The tuberose is a very popular cut flower, thanks to its fragrance (used in perfumery), and color.

It belongs to the Asparagaceae plant family, and is native to Mexico, now grown across the world.

If you plant it during early spring once the risk of frost has passed, this plant will treat you to heavily-perfumed flowers in the height of summer. 

If you live in USDA zones 7, 8 through to 10, you can safely leave your tuberose in the ground all year round without worrying about frost. 

If you live somewhere cooler, you will need to dig up and overwinter your tuberose before frost can kill it.

Alternatively, you can grow a tuberose as a summer annual. To make the most of the scent, plant them in containers near windows, doors, or seating areas to enjoy the best of these flowers.

The flowers form on a spike, which can reach up to a meter high, always producing bright white flowers, which have a waxy texture.

The plant is very easy to propagate, as it readily produces offsets.

 In colder climates, it’s worth starting these plants off indoors in winter, gradually acclimating them outdoors once the risk of frost is over. 

Depending on when you move them outside, they might not flower until September.

Tulip

There are hundreds of different tulips available, which emerge from bulbs in spring, with each type having its own unique characteristics.

Some types produce large single flowers, while others produce clusters of smaller blossoms.

This makes choosing one difficult, as there are so many different varieties to choose from, and new cultivars are being created all the time.

Part of the lily family, most tulips flower during the early spring.
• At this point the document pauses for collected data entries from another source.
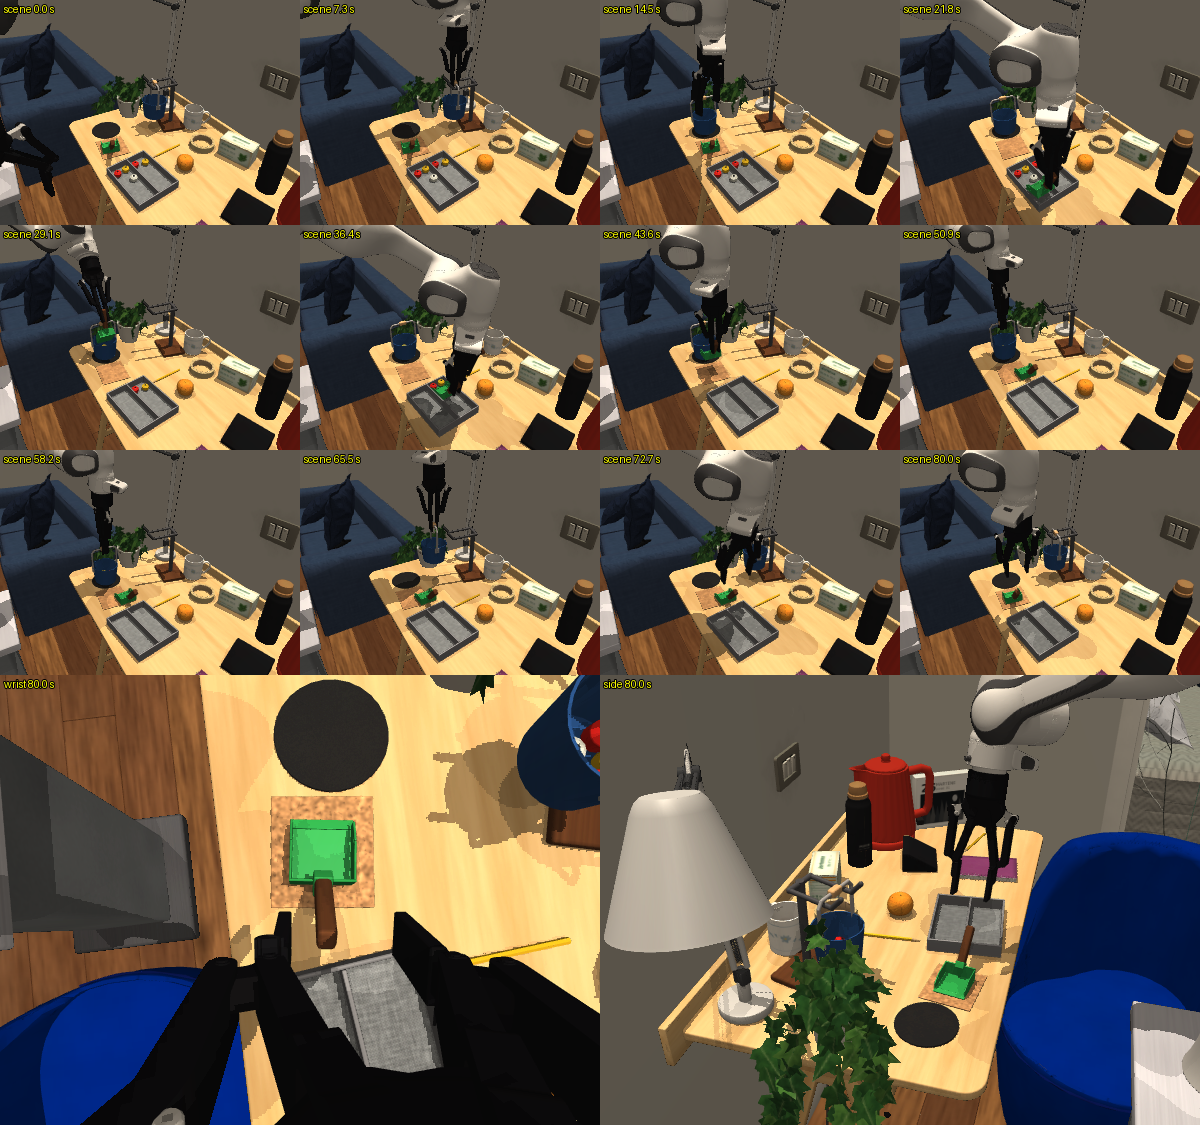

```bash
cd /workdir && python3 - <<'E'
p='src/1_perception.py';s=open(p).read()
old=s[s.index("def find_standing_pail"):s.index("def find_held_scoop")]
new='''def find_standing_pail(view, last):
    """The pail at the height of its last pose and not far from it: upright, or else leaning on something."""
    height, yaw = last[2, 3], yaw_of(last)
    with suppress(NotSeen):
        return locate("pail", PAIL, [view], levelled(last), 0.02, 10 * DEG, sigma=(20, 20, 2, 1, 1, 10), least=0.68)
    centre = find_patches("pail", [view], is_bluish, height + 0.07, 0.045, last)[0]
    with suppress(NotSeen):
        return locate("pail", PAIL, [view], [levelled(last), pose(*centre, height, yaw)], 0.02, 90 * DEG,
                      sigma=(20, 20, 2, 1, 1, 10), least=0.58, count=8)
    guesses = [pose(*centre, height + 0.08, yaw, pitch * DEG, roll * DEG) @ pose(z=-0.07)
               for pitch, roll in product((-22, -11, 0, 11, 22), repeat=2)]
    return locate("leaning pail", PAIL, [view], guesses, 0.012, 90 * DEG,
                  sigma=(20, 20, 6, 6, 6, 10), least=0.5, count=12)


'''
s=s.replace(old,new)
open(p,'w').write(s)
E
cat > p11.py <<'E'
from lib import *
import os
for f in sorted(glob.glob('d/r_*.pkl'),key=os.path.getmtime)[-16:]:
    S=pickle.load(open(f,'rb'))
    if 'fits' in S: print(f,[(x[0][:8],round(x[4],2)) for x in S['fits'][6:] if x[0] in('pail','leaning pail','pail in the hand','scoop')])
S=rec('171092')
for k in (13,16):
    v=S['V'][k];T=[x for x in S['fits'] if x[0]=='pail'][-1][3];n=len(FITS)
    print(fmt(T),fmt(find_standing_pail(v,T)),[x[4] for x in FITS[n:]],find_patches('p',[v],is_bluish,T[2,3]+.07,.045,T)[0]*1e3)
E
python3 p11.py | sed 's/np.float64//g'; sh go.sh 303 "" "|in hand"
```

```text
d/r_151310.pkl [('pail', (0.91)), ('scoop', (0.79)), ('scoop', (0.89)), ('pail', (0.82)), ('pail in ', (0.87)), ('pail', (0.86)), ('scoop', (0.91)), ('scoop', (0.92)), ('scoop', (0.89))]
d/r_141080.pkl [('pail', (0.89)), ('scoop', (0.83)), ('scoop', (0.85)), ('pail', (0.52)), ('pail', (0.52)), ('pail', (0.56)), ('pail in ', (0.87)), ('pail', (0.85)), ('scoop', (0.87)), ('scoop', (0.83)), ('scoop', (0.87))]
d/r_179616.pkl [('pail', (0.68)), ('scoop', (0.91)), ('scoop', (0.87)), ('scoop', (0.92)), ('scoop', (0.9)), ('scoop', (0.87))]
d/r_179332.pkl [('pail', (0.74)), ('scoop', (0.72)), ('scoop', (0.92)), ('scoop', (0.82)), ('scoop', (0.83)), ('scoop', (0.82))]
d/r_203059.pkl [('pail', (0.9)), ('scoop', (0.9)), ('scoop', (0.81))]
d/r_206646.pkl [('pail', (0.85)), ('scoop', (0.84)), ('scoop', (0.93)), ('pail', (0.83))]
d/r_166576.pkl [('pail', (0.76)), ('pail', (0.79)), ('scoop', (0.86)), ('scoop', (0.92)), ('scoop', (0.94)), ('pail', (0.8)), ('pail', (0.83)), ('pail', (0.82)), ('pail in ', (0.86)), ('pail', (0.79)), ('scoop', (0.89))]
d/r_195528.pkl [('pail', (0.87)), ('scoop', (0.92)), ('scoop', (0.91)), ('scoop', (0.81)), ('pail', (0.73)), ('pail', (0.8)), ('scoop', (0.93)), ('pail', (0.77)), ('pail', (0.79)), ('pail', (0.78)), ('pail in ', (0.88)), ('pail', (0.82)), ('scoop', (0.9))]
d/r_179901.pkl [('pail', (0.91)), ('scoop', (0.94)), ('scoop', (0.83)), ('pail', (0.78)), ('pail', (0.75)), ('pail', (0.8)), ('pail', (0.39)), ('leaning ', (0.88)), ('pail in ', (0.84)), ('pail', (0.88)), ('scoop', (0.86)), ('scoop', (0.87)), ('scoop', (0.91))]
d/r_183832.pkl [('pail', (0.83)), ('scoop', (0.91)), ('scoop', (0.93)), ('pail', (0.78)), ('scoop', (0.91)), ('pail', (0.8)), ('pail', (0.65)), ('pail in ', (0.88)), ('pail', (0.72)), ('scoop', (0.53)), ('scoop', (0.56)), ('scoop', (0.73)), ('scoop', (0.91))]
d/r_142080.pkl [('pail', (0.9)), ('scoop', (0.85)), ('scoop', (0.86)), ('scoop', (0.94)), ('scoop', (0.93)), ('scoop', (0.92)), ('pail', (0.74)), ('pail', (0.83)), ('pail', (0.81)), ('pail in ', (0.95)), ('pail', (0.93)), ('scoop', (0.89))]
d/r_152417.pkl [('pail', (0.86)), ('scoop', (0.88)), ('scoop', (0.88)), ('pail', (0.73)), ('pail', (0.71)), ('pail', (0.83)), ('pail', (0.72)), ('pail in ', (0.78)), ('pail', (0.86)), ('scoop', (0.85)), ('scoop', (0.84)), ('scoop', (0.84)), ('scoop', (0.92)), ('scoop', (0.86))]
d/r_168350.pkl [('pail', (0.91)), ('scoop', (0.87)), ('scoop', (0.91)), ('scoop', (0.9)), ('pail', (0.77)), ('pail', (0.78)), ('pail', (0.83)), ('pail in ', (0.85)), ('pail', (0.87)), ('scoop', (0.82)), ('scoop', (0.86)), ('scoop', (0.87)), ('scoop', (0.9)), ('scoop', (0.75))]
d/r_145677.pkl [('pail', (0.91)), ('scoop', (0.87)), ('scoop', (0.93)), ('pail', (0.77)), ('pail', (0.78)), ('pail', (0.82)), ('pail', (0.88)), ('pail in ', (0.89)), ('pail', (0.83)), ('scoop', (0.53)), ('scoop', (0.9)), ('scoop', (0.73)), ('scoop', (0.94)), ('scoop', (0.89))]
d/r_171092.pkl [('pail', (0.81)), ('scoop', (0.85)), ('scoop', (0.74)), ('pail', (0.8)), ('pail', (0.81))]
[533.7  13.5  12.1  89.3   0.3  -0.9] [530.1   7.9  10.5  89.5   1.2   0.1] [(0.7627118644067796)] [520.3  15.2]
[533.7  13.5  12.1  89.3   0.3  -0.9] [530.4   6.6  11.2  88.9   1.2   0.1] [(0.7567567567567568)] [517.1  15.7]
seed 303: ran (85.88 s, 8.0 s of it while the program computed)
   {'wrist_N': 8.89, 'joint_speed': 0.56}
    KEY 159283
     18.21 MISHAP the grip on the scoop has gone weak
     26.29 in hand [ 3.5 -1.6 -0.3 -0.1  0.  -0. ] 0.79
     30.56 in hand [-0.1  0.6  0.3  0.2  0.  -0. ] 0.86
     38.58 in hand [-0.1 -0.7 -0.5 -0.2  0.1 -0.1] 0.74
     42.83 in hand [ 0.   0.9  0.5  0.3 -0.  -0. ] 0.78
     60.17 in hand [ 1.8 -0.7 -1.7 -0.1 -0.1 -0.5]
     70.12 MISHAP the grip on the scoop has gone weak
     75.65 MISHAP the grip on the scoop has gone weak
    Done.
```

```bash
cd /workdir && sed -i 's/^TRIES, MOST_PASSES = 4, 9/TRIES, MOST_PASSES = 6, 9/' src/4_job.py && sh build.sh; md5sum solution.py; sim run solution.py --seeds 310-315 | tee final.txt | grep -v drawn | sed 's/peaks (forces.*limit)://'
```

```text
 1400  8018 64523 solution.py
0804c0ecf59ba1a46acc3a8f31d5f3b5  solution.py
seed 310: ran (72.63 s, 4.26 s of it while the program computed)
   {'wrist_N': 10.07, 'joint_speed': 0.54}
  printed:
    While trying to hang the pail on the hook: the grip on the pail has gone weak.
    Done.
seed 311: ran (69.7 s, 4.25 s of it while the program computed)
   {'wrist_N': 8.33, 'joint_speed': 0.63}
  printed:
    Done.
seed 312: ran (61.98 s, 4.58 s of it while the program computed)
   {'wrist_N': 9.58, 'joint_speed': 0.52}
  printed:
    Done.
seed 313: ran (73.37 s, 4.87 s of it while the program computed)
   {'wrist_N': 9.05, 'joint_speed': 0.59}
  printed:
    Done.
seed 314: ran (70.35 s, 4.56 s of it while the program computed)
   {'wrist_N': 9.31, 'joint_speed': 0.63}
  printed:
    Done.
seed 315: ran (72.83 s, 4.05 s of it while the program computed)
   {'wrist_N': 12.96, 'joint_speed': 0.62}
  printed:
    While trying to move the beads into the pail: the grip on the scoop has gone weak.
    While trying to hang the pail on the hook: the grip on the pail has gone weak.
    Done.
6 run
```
This is an easy plant to grow, and requires little maintenance once it is settled into the soil, flowering reliably year after year. 

You can grow them in beds, rockeries, containers, and borders, and some tulips will spread over time. 

They grow best in a position of full sunlight in well-draining soil, and some varieties will grow in very light shade.

One thing you do need to get right is the timing of when you should plant tulips. In order to flower in spring, they need to be planted in autumn when the bulb is dormant.